Bor and his team focused on Botswana, a country where almost one in four of those aged between 18 and 49 are infected with the virus. They compared HIV rates in groups of people who went to school before and after a 1996 government reform that increased secondary school attendance for each person by around a year on average.
 
Primary education had no effect on HIV prevalence. But among those who attended an extra year of secondary school, which begins at 15, the risk of contracting the virus fell from 25·5 to 17·4 per cent, or by 8.1 percentage points.
 
This figure jumped to 11.6 percentage points for girls, the study found.
 
The gender difference could be partly due to a greater proportion of women being infected with HIV to begin with, says Bor. But he believes education also allows women to get better jobs, providing the money they need to afford protection — such as condoms — and reducing the likelihood of them getting involved in prostitution or other money-for-sex situations, which increase the risk of infection.
 
The Millennium Development Goals (MDGs) include targets on primary education and HIV prevention, but not secondary school education.
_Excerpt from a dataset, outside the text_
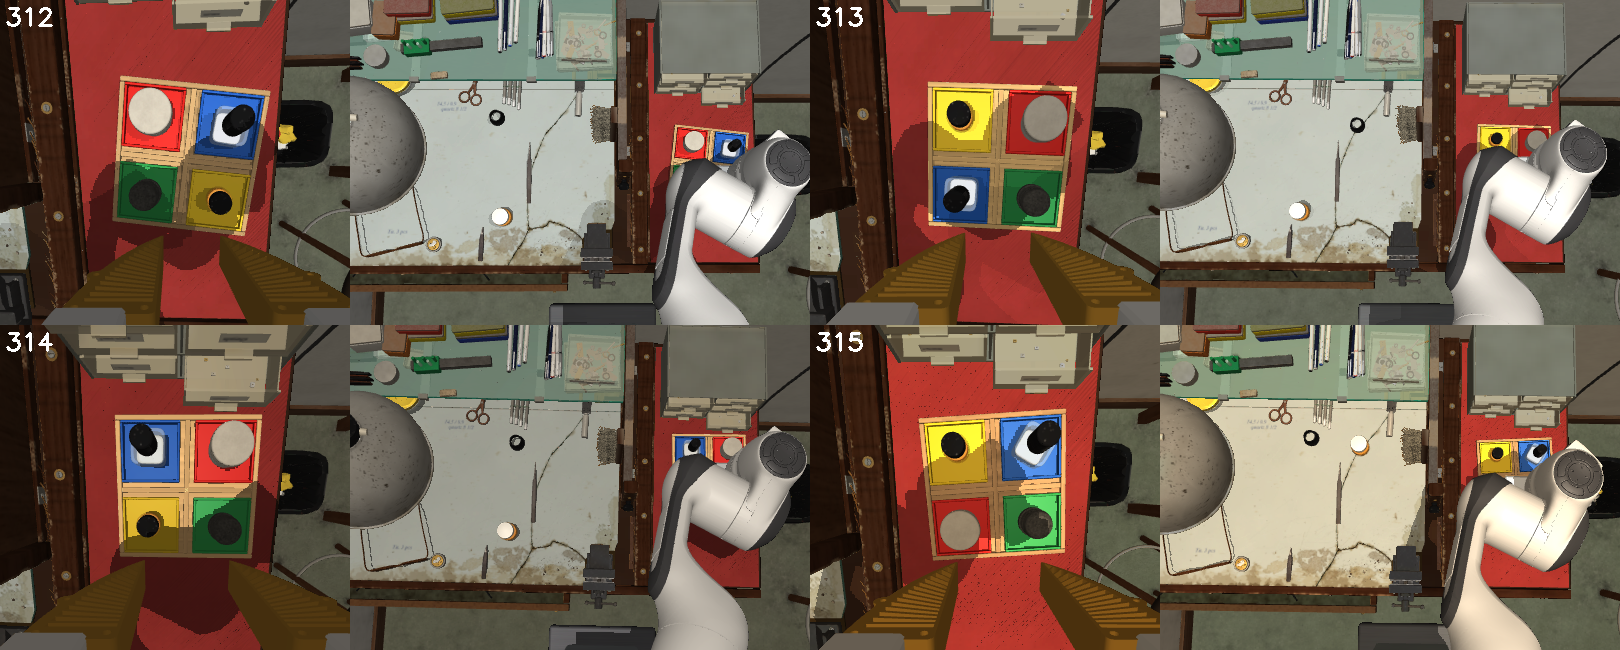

However, the draft Sustainable Development Goals, which are to replace the MDGs, include a target to ensure universal secondary education.
 
Still, Karen Grépin, a health policy researcher at New York University in the United States, warns that decision makers fail to see the vital influence that education has on health.

She says that progress in HIV treatment since the beginning of the century has not been matched by drops in infection rates because most programmes focus on medical strategies, such as circumcision or drug treatment.
 
Including education in the mix of measures to combat HIV is essential for success, she says. “This is the first convincing study showing that education can be a very powerful form of prevention for HIV,” Grépin says.